Christopher Isherwood’s 1960s diaries come out in November, and the volume is full of nuggets (gossipy and otherwise). Here he is on Mick Jagger, in 1969: “very pale, quiet, good-tempered, full of fun, ugly-beautiful, a bit like Beatrix Lehmann; he has the air of a castaway, someone saved from a wreck, but not in the least dismayed by it.” Isherwood tells his diary that Jagger told him that the real reason the Beatles left Maharishi Mahesh Yogi was that the Maharishi had made a pass at one of them. (Isherwood — himself both an accomplished anecdotist and a famous practitioner of Vedanta — comments: “Am still not sure I believe this story.”) The quote from Jagger, explaining the Beatles’ departure from the Maharishi, may pique the interest of students of British sociology, and of those who wish to reignite the ancient Beatles-vs.-Stones debate. Saith Mick (per Isherwood): “They’re simple north-country lads; they’re terribly uptight about all that.”
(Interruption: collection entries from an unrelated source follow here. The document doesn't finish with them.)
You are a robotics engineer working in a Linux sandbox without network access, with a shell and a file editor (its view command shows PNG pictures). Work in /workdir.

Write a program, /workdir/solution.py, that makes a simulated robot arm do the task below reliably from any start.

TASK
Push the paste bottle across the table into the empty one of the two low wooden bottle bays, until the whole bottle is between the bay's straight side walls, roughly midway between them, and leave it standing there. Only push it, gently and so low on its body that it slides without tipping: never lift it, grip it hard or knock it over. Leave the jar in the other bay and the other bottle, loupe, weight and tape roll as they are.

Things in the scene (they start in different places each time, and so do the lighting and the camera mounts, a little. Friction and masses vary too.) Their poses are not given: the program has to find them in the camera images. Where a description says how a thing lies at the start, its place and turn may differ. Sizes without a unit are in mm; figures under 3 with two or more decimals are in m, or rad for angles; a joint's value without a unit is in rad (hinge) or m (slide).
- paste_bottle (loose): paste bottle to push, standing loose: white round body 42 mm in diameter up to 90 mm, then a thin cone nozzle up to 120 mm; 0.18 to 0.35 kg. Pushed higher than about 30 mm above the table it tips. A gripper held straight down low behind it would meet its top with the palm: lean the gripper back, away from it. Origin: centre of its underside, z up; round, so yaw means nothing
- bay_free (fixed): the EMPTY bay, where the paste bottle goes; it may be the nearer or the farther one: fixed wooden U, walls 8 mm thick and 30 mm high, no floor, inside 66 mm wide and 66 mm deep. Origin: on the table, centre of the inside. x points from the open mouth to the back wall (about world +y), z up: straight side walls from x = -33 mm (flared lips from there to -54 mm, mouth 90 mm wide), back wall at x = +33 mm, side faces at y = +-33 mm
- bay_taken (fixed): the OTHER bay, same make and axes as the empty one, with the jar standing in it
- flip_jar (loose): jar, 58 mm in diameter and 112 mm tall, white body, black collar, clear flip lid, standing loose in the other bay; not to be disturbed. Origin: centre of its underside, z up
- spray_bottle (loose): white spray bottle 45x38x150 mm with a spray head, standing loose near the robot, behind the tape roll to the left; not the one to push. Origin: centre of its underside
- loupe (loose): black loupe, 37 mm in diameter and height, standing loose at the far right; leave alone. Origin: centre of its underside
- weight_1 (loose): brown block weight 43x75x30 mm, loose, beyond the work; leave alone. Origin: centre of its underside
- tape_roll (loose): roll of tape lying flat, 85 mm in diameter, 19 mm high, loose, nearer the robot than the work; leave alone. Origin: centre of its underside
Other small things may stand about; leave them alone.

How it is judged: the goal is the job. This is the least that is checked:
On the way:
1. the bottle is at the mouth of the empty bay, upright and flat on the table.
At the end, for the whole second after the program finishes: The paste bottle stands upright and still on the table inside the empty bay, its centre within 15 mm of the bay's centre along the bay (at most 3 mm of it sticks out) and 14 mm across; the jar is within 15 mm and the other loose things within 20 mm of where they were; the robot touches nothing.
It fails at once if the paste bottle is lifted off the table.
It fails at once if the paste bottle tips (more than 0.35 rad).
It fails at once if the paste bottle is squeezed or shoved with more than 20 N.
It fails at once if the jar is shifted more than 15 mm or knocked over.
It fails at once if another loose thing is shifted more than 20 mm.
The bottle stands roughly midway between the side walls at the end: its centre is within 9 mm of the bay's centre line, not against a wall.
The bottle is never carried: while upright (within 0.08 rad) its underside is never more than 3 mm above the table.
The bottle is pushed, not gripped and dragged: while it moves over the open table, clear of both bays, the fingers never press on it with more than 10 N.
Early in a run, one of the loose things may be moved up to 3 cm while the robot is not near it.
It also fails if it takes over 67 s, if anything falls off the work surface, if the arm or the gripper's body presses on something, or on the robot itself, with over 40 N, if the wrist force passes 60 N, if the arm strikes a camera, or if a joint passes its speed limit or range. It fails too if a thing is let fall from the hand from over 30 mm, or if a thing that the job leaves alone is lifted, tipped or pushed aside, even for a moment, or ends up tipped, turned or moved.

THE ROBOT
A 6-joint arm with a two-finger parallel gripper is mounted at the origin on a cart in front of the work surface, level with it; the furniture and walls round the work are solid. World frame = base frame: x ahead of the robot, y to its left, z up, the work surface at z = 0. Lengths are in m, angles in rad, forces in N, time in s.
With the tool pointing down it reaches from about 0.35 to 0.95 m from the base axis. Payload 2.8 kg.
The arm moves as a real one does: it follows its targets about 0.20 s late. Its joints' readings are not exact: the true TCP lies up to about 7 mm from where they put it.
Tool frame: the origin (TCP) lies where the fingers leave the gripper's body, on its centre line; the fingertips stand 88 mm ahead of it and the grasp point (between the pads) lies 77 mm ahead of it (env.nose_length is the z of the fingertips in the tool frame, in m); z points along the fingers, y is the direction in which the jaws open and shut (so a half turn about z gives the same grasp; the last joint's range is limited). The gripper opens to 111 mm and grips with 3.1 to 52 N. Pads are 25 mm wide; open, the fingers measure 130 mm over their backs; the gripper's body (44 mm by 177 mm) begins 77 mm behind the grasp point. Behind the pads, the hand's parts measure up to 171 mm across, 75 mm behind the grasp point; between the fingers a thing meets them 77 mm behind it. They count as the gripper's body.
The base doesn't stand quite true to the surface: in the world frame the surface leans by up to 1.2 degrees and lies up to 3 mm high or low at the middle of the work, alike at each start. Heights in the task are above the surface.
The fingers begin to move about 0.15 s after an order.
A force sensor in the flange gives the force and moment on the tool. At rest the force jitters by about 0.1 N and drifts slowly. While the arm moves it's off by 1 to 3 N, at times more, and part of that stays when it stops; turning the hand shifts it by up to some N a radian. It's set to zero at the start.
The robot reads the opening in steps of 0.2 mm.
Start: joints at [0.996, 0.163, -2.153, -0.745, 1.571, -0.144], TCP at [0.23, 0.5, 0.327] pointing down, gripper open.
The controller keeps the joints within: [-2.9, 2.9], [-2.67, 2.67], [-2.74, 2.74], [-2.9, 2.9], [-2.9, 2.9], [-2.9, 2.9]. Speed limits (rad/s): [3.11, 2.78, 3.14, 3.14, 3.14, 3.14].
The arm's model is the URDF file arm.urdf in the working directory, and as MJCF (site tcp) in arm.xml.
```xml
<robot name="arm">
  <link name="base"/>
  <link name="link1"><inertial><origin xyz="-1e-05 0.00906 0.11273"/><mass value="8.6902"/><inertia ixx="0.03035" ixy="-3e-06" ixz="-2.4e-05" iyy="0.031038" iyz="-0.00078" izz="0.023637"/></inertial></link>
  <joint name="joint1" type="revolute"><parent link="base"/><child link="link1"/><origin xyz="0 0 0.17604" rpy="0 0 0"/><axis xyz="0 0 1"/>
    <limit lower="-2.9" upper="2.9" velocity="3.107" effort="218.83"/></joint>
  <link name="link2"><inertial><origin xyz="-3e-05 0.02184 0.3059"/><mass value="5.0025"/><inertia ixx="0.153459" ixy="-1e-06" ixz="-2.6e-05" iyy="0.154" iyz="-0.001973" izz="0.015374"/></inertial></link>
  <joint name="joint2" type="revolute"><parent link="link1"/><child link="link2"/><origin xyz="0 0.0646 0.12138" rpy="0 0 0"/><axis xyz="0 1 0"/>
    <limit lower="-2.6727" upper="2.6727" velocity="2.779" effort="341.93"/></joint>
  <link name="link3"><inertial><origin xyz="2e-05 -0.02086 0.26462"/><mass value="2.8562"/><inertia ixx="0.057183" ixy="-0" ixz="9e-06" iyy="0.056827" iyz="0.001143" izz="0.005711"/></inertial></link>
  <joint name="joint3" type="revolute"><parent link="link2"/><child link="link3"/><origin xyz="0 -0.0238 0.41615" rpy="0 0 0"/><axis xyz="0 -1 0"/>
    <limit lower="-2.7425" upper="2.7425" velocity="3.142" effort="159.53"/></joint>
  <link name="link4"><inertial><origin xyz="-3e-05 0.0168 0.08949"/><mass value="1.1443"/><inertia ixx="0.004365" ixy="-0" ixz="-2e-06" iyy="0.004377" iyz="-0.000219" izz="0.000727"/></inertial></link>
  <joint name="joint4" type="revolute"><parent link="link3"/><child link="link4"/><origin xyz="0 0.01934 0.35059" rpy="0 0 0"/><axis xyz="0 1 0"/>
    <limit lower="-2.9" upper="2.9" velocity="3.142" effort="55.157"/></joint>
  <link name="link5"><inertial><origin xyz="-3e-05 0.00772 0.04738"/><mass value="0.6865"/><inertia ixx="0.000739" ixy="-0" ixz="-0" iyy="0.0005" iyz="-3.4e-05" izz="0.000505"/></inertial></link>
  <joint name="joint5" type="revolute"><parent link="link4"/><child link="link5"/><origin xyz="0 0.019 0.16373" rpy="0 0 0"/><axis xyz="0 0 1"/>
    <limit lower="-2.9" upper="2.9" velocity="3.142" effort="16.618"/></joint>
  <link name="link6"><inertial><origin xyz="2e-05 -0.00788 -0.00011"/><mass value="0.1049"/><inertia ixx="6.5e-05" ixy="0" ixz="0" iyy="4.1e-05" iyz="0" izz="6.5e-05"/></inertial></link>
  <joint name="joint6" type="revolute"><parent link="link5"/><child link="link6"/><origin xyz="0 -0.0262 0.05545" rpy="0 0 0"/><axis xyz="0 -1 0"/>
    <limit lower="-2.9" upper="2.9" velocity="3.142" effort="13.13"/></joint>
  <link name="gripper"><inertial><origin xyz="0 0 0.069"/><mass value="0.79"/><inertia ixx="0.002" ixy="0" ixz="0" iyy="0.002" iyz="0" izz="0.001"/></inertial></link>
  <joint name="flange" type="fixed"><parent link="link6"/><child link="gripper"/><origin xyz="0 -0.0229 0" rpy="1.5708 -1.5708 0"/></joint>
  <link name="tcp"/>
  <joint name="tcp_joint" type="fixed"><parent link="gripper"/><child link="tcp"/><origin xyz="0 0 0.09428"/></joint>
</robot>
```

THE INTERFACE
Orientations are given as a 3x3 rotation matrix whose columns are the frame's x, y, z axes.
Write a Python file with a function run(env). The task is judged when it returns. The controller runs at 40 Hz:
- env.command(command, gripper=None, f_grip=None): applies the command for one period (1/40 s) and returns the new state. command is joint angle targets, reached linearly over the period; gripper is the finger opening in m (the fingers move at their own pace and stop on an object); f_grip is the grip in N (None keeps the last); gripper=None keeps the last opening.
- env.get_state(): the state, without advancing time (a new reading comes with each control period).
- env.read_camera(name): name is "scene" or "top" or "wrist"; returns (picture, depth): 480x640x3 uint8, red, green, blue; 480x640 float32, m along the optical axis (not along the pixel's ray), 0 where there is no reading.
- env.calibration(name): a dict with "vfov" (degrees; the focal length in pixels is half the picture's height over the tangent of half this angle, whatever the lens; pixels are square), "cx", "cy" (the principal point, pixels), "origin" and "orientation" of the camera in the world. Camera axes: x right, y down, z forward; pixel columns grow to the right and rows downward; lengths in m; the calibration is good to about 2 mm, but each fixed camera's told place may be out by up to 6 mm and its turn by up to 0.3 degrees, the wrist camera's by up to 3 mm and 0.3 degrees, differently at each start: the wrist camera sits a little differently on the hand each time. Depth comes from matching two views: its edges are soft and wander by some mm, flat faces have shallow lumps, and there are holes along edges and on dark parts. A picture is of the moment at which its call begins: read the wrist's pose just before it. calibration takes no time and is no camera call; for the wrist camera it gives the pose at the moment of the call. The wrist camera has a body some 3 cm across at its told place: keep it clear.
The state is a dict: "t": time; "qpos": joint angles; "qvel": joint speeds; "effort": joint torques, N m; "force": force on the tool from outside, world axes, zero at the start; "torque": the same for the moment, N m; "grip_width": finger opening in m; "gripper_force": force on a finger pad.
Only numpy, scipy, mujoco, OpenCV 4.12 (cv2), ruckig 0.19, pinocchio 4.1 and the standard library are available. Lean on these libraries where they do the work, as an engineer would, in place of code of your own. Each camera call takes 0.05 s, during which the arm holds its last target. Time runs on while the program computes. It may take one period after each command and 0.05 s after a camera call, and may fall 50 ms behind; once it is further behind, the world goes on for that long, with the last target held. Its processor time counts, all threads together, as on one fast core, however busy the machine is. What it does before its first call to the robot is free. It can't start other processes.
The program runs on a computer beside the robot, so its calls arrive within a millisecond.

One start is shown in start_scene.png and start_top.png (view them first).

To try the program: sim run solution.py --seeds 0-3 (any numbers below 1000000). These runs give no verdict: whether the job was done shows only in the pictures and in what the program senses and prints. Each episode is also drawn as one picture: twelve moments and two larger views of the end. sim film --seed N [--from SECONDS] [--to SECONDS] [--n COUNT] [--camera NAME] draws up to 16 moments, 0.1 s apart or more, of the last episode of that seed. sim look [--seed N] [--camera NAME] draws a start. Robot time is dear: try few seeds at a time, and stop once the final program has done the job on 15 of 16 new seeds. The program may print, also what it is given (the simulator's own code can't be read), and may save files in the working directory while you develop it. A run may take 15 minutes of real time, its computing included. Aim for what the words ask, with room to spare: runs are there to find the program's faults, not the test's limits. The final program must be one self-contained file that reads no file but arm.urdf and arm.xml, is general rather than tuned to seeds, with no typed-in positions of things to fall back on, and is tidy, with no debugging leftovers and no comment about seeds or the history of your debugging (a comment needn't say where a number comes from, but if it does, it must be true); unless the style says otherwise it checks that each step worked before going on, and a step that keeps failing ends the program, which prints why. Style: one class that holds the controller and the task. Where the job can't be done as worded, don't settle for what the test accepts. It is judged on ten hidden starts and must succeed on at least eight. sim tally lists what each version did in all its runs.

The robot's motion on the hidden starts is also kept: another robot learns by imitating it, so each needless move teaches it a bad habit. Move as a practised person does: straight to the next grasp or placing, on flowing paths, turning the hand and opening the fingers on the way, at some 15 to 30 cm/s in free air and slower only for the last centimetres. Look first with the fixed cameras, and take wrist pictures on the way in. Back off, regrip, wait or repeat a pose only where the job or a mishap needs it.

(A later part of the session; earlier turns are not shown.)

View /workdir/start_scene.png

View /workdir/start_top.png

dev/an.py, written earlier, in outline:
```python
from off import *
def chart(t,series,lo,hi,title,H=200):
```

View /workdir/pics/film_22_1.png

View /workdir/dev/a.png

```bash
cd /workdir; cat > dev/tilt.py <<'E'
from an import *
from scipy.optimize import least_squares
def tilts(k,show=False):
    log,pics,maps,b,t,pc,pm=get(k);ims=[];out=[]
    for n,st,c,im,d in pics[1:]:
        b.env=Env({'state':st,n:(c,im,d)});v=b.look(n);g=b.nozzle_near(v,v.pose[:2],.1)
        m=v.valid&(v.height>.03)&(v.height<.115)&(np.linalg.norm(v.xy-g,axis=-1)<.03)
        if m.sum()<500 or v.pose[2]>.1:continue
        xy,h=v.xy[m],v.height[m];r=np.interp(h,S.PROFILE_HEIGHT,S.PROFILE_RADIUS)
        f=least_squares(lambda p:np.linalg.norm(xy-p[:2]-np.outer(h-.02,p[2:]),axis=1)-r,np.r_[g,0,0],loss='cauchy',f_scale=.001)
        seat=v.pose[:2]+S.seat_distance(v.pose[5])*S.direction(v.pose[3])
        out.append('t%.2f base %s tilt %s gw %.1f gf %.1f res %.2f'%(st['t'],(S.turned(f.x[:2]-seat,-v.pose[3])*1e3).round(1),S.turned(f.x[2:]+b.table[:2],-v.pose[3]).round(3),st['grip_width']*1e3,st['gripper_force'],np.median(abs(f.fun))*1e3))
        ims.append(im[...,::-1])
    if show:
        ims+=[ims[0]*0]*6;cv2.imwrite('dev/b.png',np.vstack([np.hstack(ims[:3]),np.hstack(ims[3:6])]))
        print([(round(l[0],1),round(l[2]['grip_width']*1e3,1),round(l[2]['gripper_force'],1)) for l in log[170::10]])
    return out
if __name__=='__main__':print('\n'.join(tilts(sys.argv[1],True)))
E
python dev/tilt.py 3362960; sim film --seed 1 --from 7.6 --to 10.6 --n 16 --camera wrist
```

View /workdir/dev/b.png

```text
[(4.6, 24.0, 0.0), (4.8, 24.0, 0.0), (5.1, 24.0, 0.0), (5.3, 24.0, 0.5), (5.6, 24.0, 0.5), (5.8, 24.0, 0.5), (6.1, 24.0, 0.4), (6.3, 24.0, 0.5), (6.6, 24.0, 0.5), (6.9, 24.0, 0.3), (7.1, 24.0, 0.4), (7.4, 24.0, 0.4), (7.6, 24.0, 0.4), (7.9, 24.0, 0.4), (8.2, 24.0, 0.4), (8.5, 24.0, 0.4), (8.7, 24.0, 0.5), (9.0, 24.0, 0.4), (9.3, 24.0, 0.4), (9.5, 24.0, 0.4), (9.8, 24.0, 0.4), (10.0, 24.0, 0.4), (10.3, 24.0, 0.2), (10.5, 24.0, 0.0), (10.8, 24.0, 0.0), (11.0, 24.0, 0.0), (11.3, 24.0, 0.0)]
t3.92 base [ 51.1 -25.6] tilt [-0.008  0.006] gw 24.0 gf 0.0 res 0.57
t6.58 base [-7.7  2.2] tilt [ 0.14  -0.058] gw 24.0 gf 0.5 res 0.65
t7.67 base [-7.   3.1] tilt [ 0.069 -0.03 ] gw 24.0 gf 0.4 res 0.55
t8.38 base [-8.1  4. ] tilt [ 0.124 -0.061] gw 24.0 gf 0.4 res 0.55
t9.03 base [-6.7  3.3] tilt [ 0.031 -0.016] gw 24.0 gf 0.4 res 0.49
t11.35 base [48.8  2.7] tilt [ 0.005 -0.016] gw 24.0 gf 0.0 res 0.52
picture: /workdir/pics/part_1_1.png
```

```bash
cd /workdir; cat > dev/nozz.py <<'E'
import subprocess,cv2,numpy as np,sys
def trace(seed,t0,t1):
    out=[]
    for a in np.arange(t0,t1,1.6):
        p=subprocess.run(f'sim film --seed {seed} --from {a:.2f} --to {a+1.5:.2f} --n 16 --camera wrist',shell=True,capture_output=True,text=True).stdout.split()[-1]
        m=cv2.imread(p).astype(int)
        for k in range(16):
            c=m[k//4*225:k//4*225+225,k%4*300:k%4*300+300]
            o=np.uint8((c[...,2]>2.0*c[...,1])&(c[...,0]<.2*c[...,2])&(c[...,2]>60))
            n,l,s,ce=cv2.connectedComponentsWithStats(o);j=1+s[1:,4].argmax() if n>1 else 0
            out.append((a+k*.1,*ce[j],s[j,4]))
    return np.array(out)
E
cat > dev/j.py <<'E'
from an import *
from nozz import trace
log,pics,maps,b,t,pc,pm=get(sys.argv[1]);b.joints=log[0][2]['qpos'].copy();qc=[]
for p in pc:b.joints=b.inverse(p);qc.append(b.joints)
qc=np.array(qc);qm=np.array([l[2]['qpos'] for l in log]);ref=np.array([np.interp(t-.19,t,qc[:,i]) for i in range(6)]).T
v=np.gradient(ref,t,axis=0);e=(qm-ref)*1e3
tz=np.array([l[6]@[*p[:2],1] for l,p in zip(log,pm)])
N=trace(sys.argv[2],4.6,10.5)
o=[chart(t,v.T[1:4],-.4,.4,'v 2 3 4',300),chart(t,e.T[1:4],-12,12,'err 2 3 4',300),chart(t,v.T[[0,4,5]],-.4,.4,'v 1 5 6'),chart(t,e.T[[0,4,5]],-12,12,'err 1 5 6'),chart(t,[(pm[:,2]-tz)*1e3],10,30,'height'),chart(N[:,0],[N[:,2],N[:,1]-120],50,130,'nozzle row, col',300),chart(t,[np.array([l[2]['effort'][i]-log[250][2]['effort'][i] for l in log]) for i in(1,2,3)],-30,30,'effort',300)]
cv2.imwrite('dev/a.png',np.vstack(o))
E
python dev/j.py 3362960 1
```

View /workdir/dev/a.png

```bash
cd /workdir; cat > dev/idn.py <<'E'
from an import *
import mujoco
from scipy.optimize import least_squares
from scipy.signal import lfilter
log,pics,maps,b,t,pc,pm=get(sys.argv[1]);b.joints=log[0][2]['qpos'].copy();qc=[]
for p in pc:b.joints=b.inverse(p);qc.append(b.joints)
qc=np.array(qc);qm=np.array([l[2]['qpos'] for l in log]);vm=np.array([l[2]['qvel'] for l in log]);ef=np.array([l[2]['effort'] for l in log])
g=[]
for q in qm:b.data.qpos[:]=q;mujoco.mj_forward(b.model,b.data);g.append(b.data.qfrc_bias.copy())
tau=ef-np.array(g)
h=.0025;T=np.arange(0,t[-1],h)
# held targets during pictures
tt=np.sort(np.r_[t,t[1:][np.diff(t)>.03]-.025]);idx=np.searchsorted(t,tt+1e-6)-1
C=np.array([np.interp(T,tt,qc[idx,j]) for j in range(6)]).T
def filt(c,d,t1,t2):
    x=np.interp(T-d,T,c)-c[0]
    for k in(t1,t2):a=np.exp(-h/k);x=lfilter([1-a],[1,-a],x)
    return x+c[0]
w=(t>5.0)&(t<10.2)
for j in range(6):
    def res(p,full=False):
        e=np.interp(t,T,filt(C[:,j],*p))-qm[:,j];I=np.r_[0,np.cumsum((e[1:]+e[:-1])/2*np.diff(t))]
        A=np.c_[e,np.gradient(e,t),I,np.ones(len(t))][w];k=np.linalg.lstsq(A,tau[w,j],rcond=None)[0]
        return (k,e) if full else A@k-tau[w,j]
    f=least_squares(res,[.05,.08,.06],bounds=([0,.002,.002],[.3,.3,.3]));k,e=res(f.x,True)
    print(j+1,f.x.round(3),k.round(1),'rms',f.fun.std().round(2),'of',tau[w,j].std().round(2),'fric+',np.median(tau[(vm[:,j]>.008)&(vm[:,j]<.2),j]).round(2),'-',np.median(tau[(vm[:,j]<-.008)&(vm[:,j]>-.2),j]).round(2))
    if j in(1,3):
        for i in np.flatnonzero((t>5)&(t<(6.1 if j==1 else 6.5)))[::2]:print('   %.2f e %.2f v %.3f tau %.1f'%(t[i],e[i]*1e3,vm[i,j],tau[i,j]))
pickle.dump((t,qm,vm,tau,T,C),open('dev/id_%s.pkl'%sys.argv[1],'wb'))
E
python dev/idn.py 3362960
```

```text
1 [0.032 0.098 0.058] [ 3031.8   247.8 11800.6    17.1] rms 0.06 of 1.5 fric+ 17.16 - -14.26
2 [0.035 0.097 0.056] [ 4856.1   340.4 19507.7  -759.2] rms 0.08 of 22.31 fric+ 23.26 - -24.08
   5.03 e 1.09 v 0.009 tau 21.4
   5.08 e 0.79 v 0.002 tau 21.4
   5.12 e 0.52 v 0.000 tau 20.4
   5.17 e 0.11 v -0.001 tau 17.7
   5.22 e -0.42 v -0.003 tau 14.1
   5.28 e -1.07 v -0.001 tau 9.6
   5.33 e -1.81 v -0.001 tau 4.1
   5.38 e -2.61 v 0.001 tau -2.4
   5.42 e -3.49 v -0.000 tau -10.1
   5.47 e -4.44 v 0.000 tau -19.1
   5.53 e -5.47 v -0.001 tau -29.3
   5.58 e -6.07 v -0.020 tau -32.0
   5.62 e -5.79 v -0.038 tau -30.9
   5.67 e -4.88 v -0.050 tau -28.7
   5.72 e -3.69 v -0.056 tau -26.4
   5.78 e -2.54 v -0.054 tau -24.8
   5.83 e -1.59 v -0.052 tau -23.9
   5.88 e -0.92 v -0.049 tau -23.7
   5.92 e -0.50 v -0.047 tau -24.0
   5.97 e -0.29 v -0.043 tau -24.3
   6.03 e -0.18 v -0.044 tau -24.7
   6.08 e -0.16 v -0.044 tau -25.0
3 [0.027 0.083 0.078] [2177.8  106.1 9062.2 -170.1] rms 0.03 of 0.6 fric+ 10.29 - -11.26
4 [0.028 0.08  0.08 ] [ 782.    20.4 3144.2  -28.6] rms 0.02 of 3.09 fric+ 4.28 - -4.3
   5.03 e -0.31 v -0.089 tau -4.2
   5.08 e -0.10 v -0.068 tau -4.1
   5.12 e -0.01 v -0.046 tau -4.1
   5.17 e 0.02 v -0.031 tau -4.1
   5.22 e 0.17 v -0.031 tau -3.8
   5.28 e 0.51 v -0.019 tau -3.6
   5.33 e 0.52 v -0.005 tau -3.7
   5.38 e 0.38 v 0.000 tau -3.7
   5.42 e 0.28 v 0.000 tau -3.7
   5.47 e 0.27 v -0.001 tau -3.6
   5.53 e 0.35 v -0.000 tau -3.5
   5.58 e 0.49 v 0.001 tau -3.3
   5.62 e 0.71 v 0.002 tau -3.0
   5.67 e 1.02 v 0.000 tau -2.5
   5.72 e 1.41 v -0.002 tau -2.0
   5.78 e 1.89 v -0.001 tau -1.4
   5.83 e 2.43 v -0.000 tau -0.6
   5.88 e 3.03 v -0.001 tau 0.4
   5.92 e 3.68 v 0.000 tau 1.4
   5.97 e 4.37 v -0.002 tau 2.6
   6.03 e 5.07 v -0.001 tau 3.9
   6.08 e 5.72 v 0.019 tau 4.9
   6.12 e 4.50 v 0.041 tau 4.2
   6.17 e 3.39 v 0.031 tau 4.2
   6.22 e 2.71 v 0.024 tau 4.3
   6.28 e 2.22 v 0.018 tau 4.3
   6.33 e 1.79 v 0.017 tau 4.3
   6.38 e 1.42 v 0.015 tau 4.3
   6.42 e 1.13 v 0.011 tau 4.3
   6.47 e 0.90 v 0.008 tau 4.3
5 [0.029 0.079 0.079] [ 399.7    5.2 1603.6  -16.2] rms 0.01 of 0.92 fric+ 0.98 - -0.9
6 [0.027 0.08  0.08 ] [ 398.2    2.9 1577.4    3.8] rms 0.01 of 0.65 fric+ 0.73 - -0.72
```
(Apropos of which, isn’t it marvelous that, 40 years on, everyone still knows about both the Beatles and the Stones? By way of contrast, imagine what would have happened if you had asked a youth of 1970 about, say, Rudy Vallee and Al Jolson.)
Isherwood is an acute observer, and he got to observe a lot: If you spend years of your life in both Weimar Germany and 1960s Southern California, you will have stories to tell.